By December 23, 2018
Druze and Israeli flags side-by-side in Israel, photo by Lihi Marom via Wikimedia Commons

BESA Center Perspectives Paper No. 1,043, December 23, 2018

EXECUTIVE SUMMARY: Some non-Jewish citizens of Israel continue to be upset by the passage of the Nationality Law over the summer. They needn’t be: in concert with the Basic Law, the Nationality Law ensures the civic equality of all citizens regardless of religion or ethnic affiliation.

One wonders why there has been so much hue and cry over Israel’s new Nationality Law (July 19, 2018). After the passage of this legislation, protests were held in Arab towns across the country. At a rally in Tel Aviv, Druze spiritual leader Sheik Mowafaq Tarif lamented: “Despite our loyalty, the state does not see us as equals.” Several Druze officers threatened to resign from the army, and Druze Knesset members have petitioned the court against the new law.

Critics say the law discriminates against citizens of non-Jewish origin. This fear is unfounded. Indeed, there is hardly anything new in the Nationality Law.

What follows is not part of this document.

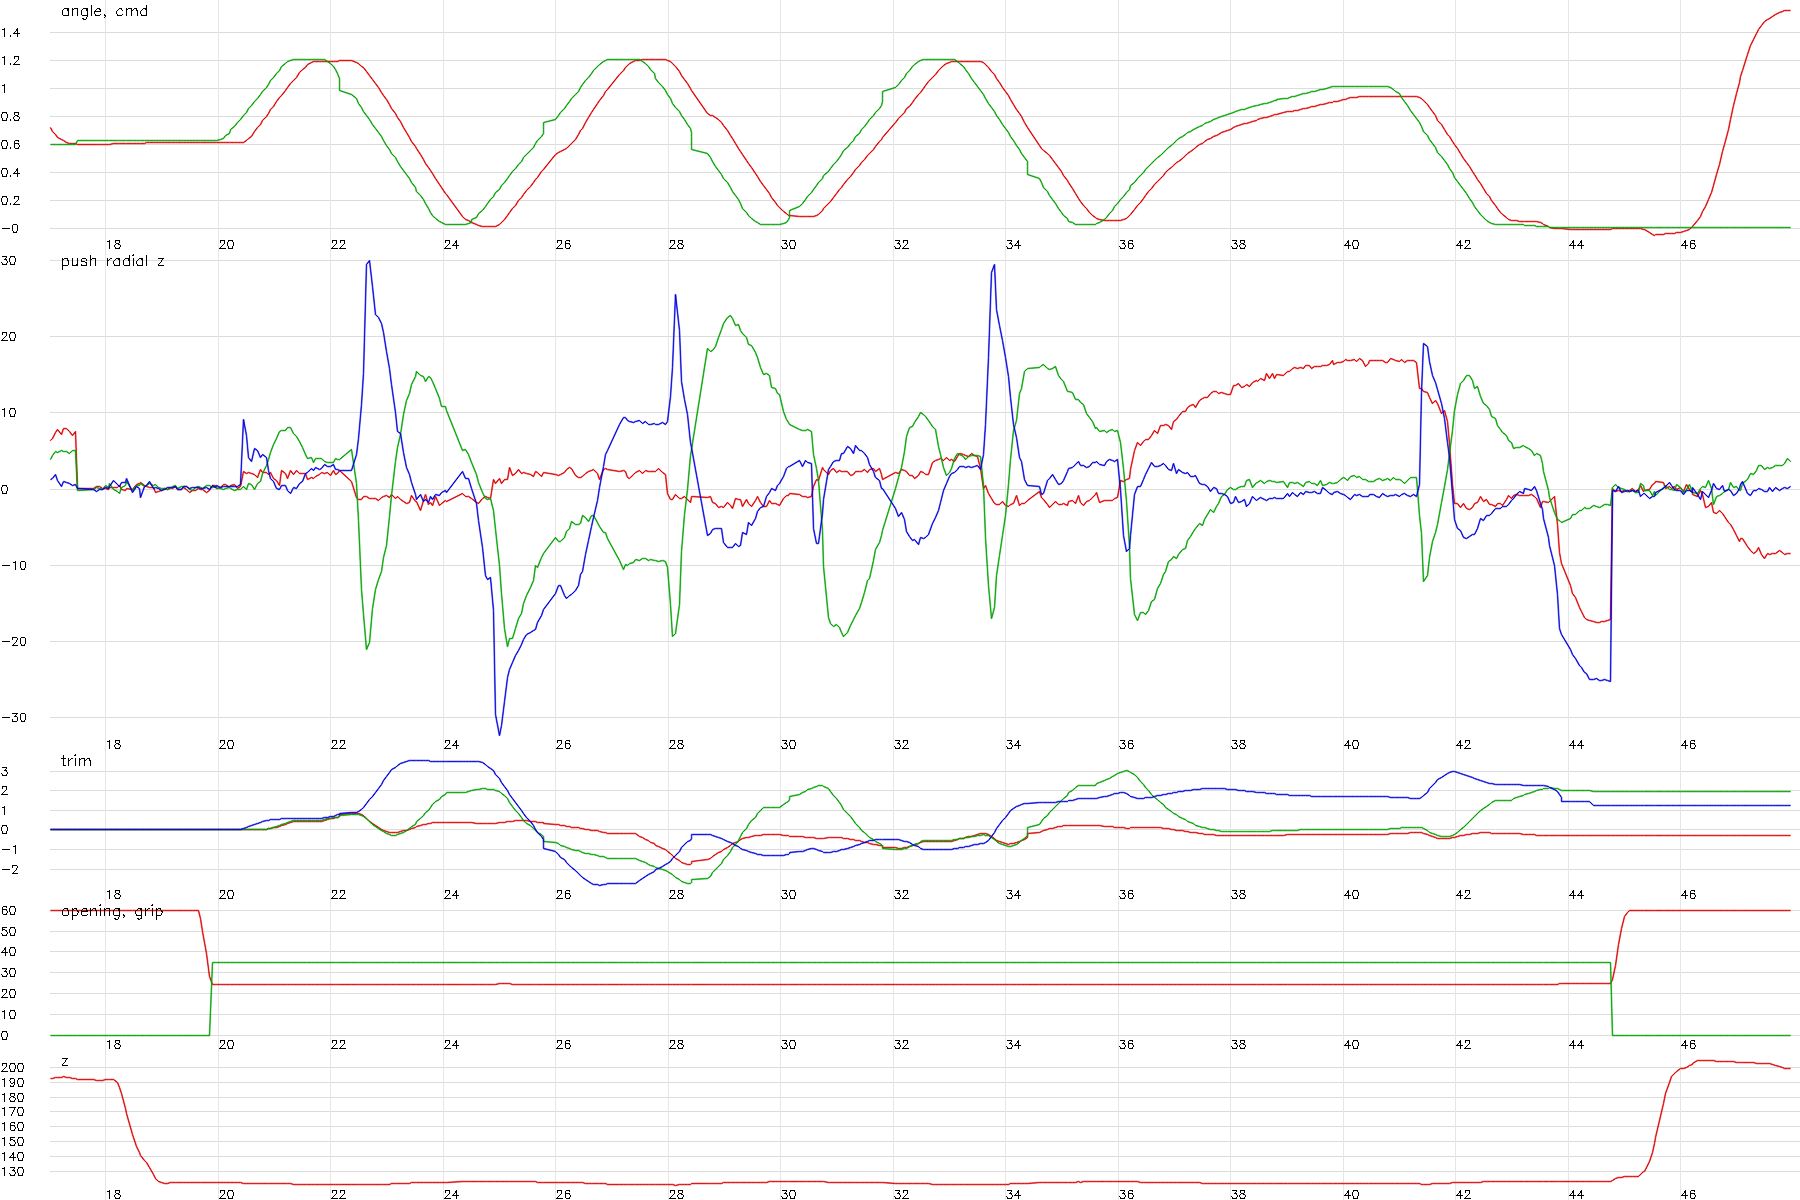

The law declares the Jewish State “the national home of the Jewish people” and defines “the right to exercise national self-determination” in it as “unique to the Jewish people.”  It declares “Hatikva” Israel’s national anthem and the flag and menorah its official symbols. It says Hebrew is Israel’s official language; identifies a “complete and united” Jerusalem as its capital; and names the Sabbath the day of rest. It declares that the State shall regard “Jewish settlement as a national value” and “encourage and promote its establishment and consolidation.”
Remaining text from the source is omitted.